Cadres d’Avenir : un coup de pouce pour les jeunes, un atout pour le territoire
Quatre jeunes ont signé, le 13 août, leur contrat d’engagement dans le cadre du dispositif Cadres d’Avenir. À la clé : un accompagnement financier et pédagogique pour poursuivre leurs études dans l’Hexagone, avec l’objectif de revenir ensuite mettre leurs compétences au service du territoire.
Pensé en premier lieu pour la Nouvelle-Calédonie, le dispositif Cadres d’Avenir a été élargi à d’autres territoires et mis en place en 2023, à titre expérimental pour une durée de cinq ans, jusqu’en août 2028, en Guadeloupe, en Martinique et à Saint-Martin. Il accompagne les jeunes de moins de 30 ans (lycéens, étudiants ou personnes en reprise d’études) dans la poursuite de leur formation dans l’Hexagone, afin de répondre aux besoins en cadres intermédiaires et supérieurs des territoires concernés.
Une démarche saluée par le secrétaire général de la Préfecture, Fabrice Thibier, qui en a lui-même fait l’expérience en son temps. Originaire de La Réunion, il avait en effet pu bénéficier du financement d’un aller simple… Aujourd’hui, le dispositif est bien plus conséquent et surtout mieux réfléchi.
Former les futurs cadres
Soutenu par la Collectivité de Saint-Martin et LADOM (L’agence de l’outre-mer pour la mobilité), Cadres d’Avenir inclut une aide à l’installation de 800 €, la prise en charge d’un billet d’avion aller-retour chaque année et une allocation mensuelle forfaitaire de 808 €. Mais, comme l’a indiqué Nesly Dolne, responsable de LADOM sur les îles du Nord, les bénéficiaires ont également un suivi administratif et pédagogique avec un interlocuteur dédié, et un accompagnement lors de leur insertion professionnelle. Une aide financière non négligeable pour les familles et un soutien important pour les jeunes qui se retrouvent « expatriés » avec souvent des difficultés d’adaptation.
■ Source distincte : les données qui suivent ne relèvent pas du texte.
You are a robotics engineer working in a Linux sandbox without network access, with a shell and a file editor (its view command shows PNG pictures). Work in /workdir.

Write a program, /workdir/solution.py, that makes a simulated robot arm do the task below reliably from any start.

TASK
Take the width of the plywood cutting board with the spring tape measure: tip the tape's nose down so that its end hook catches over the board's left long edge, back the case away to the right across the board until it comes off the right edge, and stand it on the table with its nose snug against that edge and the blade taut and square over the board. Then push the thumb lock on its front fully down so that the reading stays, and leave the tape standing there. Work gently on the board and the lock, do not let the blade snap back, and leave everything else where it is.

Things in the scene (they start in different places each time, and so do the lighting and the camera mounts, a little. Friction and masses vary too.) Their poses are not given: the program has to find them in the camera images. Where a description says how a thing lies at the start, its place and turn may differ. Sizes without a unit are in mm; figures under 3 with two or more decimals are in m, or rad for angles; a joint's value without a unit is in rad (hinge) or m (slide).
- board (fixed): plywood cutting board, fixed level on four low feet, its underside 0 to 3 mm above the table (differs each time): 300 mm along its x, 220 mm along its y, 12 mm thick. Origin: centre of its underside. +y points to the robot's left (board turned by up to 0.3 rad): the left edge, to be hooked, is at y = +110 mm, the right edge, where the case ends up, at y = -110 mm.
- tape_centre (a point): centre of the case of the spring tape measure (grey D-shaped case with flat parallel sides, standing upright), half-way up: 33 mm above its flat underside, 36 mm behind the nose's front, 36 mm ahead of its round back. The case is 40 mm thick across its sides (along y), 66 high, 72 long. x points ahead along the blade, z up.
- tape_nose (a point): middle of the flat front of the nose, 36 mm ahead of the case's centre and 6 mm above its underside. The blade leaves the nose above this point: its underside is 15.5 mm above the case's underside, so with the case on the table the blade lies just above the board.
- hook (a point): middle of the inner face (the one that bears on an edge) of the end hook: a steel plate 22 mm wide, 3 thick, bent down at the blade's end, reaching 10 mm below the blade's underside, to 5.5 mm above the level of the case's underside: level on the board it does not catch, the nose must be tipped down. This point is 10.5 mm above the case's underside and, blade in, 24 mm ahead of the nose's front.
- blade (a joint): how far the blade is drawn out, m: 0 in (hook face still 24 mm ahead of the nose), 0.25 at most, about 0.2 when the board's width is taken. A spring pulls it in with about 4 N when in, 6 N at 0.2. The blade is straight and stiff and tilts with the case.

La sélection des candidats se fait parmi ceux ayant déjà obtenu un diplôme et ayant un projet professionnel dans l’un des secteurs d’activité en difficulté de recrutement. Pour cette promotion 2026, ils étaient quatre jeunes bacheliers, sélectionnés pour leur parcours scolaire, leur motivation et leur projet professionnel, à signer leur contrat d’engagement avant de s’envoler pour l’Hexagone. Un moment « solennel » pour Agnès Lautone, responsable de l’unité territoriale de la DEETS, car ces jeunes se lancent dans un processus long avec la volonté de s’engager pour Saint-Martin.
Partir pour mieux revenir
Seule jeune fille cette année, Thaïra Samer souhaite devenir architecte, mais elle a opté dans un premier temps pour des études de génie civil à Bourges, afin d’acquérir des bases solides, notamment en matière de rénovation des structures, nécessaires selon elle au vu des besoins du territoire. Autre secteur en manque de cadres, le BTP. C’est la voie qu’a choisie Keanu Rapin qui partira à Anglet pour préparer un BTS avec l’idée de revenir en tant que chef de travaux ou conducteur de chantier. Les deux autres candidats ont quant à eux décidé de tabler sur un secteur porteur, le tourisme, et se lanceront à la rentrée dans un cursus en hôtellerie-restauration. Gabriel Cadiou intégrera l’école Médéric à Paris et Mathéo Ginkels celle de Vatel à Bordeaux. Deux établissements reconnus en la matière qui devraient leur assurer la formation nécessaire pour ouvrir leur propre établissement à leur retour.
En contrepartie, ils se sont engagés à revenir exercer à Saint-Martin à l’issue de leur formation. Un délai cependant jugé un peu court, car dans la pratique, comme le souligne Fabrice Thibier, il faut souvent réaliser un stage de fin d’études. Un point sur lequel le rejoint Junisa Gumbs, directrice de cabinet du président de la Collectivité, qui soutient le déploiement du dispositif à Saint-Martin depuis ses débuts, et qui a indiqué qu’une réflexion était en cours pour, qu’au cas par cas, on puisse laisser le temps aux futurs cadres d’acquérir une première expérience professionnelle avant leur retour. À noter que l’aide financière de Cadres d’Avenir est cumulable avec l’APL (aide personnalisée au logement) et la bourse accordée par la Collectivité pour les études supérieures (jusqu’au doctorat).